The union front group “Republicans Who Care” (which is more appropriately named “Union Bosses Who Crave Forced Unionism Privilege”) got egg on their face as rank and file voters ousted incumbent Rep. Wayne Gilchrest in Maryland in the Republican primary. Gilchrest was the beneficiary of hundreds of thousands of dollars of political largess from the Service Employees International Union (SEIU). The SEIU funneled hundreds of thousands of dollars to aid Wayne Gilchrest’s reelection.

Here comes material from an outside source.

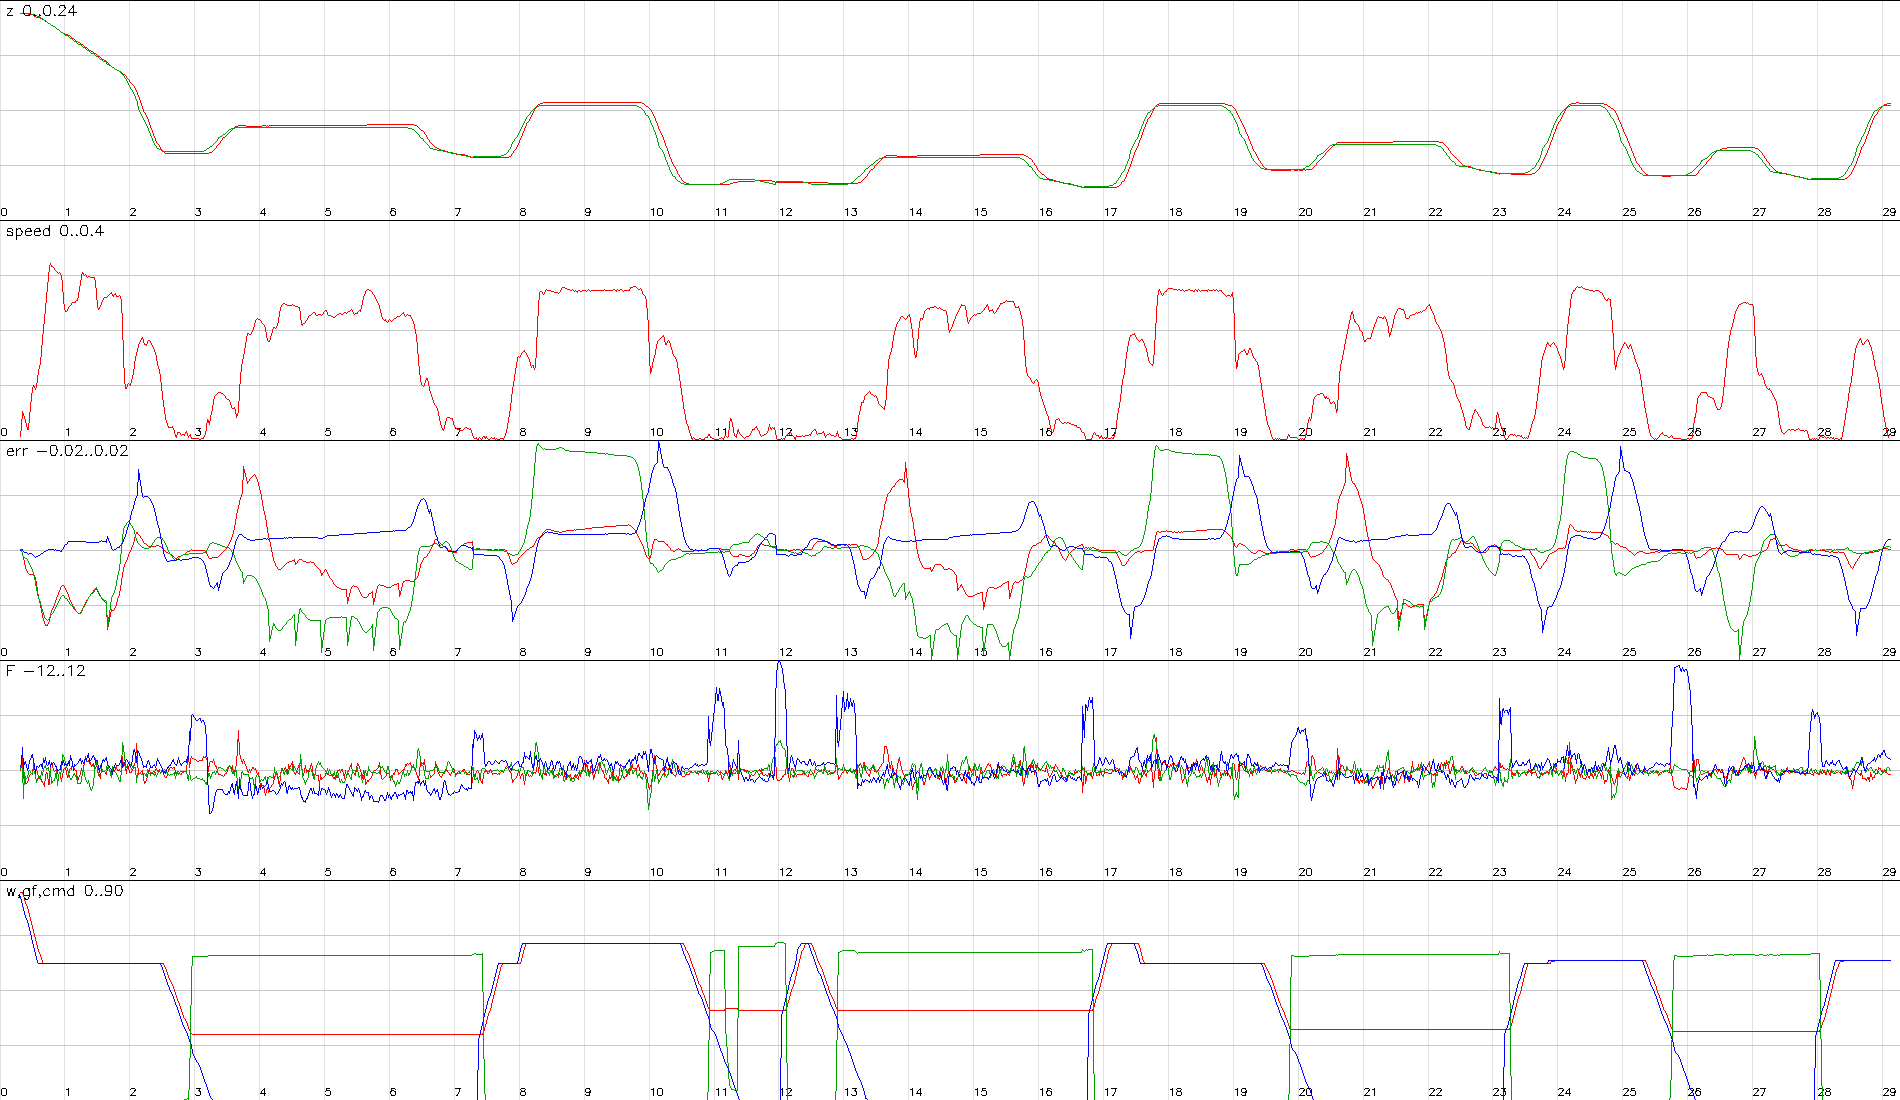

“This is an outrageous money-laundering scheme from a left-wing democratic labor union attempting to assist Gilchrest’s campaign,” said Chris Meekins, Campaign Manager for Andy Harris for Congress. “It is clear Republicans and conservatives are no longer supporting Gilchrest, so he has to turn to people who do - liberal special interest groups.”

FEC documentation clearly outlines the connection between SEIU and Republicans Who Care. On January 14, 2008, Republicans Who Care received $200,000 from the Service Employees International Union’s Political Education and Action (SEIU PEA) Fund. On January 28, 2008, Republicans Who Care purchased $180,000 in ads attacking Andy Harris.

The SEIU labor union is a leader in the battle to eliminate the secret ballot election for workers in union certification drives, supports amnesty for illegal immigrants and taxpayer-funded healthcare. Gilchrest was a leader on several of these issues and recently voted to allow the federal government to virtually force all police, firefighters and emergency medical technicians into labor unions. Gilchrest voted for H.R. 980, the Police Firefighter Forced Unionism Bill, that would federally impose “core labor standards” on all police, firefighters and EMT’s nationwide. Of course, the core standards include forcing all emergency personnel into union monopoly bargaining units and then, ultimately, forcing them to pay union dues and fees as a condition of getting or keeping a job.

Union officials admit passage of the bill would change the laws in at least 21 states and would be the most dramatic change in labor law in decades.